- Location in Morgan County, Illinois
- Coordinates: 39°37′29″N 90°03′07″W﻿ / ﻿39.62472°N 90.05194°W
- Country: United States
- State: Illinois
- County: Morgan
- Founded: 1832

Area
- • Total: 0.83 sq mi (2.15 km^{2})
- • Land: 0.83 sq mi (2.15 km^{2})
- • Water: 0 sq mi (0.00 km^{2})
- Elevation: 689 ft (210 m)

Population (2020)
- • Total: 610
- • Density: 736.0/sq mi (284.17/km^{2})
- Time zone: UTC-6 (CST)
- • Summer (DST): UTC-5 (CDT)
- ZIP code: 62638
- Area code: 217
- FIPS code: 17-27663
- GNIS feature ID: 2398916
- Website: www.franklinillinois.net

= Franklin, Illinois =

Franklin is a village in Morgan County, Illinois, United States. The population was 610 at the 2020 census, unchanged from 2010. It is part of the Jacksonville Micropolitan Statistical Area.

==Geography==
Franklin is in southeastern Morgan County. Illinois Route 104 runs through the southwest part of the village, leading northwest 14 mi to Jacksonville, the county seat, and northeast 6 mi to Waverly.

According to the U.S. Census Bureau, Franklin has a total area of 0.83 sqmi, all land. The village drains southwest to the Left Fork of Apple Creek and east to Woods Creek. Both streams are tributaries of Apple Creek, a west-flowing tributary of the Illinois River.

==Demographics==

As of the census of 2000, there were 586 people, 226 households, and 169 families residing in the village. The population density was 801.3 PD/sqmi. There were 241 housing units at an average density of 329.5 /sqmi. The racial makeup of the village was 98.98% White, 0.68% Native American, and 0.34% from two or more races. Hispanic or Latino of any race were 0.85% of the population.

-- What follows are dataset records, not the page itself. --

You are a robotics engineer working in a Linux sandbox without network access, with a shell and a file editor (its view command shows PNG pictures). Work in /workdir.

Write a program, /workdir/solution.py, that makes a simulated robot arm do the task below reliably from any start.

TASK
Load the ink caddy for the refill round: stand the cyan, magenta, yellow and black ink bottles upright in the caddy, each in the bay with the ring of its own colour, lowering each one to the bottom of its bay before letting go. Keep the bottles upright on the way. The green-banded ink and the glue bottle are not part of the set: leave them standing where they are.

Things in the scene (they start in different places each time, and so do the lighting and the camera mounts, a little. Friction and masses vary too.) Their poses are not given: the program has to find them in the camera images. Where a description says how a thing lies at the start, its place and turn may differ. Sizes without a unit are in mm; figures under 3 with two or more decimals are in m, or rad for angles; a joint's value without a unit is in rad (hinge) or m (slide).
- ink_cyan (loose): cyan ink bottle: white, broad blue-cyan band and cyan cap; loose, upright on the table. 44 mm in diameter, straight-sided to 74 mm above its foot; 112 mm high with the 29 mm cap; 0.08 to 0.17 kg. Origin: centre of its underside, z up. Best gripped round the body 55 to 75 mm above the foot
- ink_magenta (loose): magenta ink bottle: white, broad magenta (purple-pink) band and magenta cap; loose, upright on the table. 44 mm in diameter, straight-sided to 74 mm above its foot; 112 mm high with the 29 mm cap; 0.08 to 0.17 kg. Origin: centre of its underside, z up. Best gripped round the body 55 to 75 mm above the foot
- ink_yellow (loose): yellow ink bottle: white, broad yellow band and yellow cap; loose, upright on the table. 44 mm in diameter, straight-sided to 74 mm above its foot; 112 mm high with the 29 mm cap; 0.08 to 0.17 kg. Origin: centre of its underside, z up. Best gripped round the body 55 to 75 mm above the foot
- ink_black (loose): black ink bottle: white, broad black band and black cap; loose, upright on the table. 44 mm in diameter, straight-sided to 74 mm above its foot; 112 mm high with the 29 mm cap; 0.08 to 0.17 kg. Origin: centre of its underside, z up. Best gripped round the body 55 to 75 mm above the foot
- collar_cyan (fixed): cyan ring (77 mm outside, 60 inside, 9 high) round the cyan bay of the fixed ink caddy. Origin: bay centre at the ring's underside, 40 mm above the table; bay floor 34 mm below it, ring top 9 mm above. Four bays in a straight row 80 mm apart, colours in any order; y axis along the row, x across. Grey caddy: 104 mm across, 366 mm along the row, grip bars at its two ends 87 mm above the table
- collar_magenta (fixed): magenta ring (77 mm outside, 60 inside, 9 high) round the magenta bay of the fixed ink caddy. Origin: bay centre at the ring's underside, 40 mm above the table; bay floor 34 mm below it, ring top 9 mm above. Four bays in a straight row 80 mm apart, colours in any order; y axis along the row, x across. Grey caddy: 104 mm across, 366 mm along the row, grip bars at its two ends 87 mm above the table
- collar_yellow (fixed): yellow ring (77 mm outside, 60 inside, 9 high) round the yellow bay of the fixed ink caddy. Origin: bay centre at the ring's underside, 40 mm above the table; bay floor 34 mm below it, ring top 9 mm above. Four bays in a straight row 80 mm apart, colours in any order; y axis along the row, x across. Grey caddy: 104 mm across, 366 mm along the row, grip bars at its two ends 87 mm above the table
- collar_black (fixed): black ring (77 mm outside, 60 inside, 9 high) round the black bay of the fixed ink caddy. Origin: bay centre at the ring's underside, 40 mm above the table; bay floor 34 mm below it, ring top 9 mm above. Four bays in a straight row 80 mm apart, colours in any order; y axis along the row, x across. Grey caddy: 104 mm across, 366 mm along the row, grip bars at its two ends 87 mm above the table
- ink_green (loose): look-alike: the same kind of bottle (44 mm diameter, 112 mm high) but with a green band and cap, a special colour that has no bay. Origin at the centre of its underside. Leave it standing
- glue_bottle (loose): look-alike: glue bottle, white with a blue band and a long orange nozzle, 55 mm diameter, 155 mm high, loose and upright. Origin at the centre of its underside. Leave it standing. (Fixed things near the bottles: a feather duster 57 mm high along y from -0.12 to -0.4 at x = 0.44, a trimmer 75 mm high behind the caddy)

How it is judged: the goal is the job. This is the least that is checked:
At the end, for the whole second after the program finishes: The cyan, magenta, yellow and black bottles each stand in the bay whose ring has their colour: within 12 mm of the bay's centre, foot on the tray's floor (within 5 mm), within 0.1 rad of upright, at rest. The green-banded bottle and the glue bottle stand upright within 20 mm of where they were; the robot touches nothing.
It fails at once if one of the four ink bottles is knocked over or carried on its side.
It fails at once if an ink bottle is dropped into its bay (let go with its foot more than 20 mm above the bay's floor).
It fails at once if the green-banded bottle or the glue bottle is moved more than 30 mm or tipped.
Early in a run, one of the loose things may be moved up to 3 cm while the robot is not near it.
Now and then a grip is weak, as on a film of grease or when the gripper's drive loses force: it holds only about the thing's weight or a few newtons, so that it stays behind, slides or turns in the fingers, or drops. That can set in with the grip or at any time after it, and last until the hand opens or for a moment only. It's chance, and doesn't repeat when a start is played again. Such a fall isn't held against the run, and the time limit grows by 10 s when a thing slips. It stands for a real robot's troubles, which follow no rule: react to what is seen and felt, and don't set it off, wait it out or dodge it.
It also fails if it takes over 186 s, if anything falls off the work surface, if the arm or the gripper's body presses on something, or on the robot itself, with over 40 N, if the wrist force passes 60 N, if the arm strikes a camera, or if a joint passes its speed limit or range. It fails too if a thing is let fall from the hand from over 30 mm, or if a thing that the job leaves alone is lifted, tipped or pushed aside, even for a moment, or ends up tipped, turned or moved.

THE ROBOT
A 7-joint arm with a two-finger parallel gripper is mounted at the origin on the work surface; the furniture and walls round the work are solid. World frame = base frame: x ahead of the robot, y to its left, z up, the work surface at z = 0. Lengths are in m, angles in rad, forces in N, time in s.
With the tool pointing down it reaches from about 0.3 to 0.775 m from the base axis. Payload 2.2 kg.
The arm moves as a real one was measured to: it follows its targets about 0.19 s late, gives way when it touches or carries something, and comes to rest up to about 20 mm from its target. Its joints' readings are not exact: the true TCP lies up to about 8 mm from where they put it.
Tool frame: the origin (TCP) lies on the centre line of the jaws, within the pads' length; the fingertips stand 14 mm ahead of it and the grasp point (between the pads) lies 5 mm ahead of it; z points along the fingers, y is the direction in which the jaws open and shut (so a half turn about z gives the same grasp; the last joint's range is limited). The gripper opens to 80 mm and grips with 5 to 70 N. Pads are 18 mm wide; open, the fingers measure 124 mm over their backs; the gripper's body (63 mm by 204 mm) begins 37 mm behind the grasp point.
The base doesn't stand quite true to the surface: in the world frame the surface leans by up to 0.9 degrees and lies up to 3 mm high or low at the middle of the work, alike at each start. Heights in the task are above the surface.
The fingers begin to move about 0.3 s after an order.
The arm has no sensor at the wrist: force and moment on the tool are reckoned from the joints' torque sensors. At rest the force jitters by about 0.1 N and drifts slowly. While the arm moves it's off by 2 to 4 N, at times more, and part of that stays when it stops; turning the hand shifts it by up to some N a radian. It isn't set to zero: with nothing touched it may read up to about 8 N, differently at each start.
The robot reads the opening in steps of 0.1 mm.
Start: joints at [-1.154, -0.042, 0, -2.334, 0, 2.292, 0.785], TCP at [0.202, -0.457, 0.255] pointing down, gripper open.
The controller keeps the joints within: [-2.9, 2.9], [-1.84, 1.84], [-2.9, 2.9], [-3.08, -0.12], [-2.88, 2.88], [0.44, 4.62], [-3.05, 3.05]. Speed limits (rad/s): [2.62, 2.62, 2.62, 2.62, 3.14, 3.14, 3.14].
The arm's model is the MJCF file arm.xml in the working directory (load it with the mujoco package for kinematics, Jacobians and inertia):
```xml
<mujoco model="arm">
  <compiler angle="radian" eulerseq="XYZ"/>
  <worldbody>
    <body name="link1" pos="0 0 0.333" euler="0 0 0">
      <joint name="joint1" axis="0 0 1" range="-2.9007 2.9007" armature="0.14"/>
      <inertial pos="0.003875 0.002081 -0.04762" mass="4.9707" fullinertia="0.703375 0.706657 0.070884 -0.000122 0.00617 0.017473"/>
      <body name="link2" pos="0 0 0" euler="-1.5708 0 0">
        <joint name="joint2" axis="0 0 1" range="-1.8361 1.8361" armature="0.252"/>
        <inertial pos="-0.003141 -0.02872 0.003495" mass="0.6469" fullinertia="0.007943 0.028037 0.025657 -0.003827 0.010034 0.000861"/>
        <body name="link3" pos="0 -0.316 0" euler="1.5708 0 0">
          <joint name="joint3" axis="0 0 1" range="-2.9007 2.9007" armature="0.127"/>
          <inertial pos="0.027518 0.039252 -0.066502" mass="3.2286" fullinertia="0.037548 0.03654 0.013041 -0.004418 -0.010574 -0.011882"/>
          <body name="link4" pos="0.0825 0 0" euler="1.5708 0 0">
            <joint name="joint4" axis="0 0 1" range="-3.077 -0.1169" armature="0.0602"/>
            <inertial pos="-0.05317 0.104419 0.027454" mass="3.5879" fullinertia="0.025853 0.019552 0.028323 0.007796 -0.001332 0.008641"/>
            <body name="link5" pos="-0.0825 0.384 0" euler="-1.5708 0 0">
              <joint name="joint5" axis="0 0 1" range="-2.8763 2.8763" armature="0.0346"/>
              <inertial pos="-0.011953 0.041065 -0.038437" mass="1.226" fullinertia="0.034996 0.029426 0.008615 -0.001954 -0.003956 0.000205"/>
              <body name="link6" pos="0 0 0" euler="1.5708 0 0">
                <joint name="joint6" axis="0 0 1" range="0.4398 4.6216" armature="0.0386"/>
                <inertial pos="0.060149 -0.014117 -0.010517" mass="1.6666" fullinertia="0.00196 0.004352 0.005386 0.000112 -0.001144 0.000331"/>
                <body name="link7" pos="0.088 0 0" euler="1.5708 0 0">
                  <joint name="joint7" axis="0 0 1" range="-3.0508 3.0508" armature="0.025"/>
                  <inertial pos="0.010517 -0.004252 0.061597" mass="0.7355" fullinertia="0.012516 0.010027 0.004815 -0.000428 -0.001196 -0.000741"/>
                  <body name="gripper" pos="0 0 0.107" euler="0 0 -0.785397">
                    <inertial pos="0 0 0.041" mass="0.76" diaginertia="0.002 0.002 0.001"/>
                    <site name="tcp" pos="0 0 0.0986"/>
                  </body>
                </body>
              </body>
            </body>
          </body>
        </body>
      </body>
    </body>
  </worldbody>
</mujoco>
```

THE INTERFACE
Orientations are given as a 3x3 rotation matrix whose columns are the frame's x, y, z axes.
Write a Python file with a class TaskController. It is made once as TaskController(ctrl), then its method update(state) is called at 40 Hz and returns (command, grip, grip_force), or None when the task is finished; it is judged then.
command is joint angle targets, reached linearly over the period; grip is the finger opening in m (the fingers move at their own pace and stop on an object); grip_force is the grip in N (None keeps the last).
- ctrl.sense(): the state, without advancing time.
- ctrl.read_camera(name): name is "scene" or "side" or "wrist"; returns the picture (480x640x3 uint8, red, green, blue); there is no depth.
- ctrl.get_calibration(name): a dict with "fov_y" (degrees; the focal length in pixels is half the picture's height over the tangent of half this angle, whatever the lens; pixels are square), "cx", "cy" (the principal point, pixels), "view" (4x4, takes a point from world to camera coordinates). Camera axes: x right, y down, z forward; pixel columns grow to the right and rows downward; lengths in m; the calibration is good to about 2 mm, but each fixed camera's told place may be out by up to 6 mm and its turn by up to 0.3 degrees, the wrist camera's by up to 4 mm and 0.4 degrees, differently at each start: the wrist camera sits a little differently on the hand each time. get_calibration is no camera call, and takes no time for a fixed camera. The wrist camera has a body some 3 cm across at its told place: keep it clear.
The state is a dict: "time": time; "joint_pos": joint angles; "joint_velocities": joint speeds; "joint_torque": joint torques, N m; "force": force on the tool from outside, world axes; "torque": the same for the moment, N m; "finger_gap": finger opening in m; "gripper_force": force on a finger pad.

There were 226 households, out of which 41.2% had children under the age of 18 living with them, 60.2% were married couples living together, 9.3% had a female householder with no husband present, and 24.8% were non-families. 18.1% of all households were made up of individuals, and 10.2% had someone living alone who was 65 years of age or older. The average household size was 2.59 and the average family size was 2.98.

In the village, the population was spread out, with 29.4% under the age of 18, 8.5% from 18 to 24, 29.9% from 25 to 44, 21.2% from 45 to 64, and 11.1% who were 65 years of age or older. the median age was 36 years. for every 100 females, there were 98.0 males. for every 100 females age 18 and over, there were 95.3 males.

The median income for a household in the village was $39,375, and the median income for a family was $47,813. Males had a median income of $35,000 versus $21,923 for females. the per capita income for the village was $16,327. about 6.1% of families and 8.6% of the population were below the poverty line, including 5.9% of those under age 18 and 15.5% of those age 65 or over.

Historical population
| Census | Pop. | Note | %± |
| 1880 | 316 |  | — |
| 1890 | 578 |  | 82.9% |
| 1900 | 687 |  | 18.9% |
| 1910 | 696 |  | 1.3% |
| 1920 | 611 |  | −12.2% |
| 1930 | 528 |  | −13.6% |
| 1940 | 515 |  | −2.5% |
| 1950 | 438 |  | −15.0% |
| 1960 | 500 |  | 14.2% |
| 1970 | 565 |  | 13.0% |
| 1980 | 645 |  | 14.2% |
| 1990 | 634 |  | −1.7% |
| 2000 | 586 |  | −7.6% |
| 2010 | 610 |  | 4.1% |
| 2020 | 610 |  | 0.0% |
U.S. Decennial Census

==Education==
Franklin Community Unit School District #1 provides education to the village and surrounding area.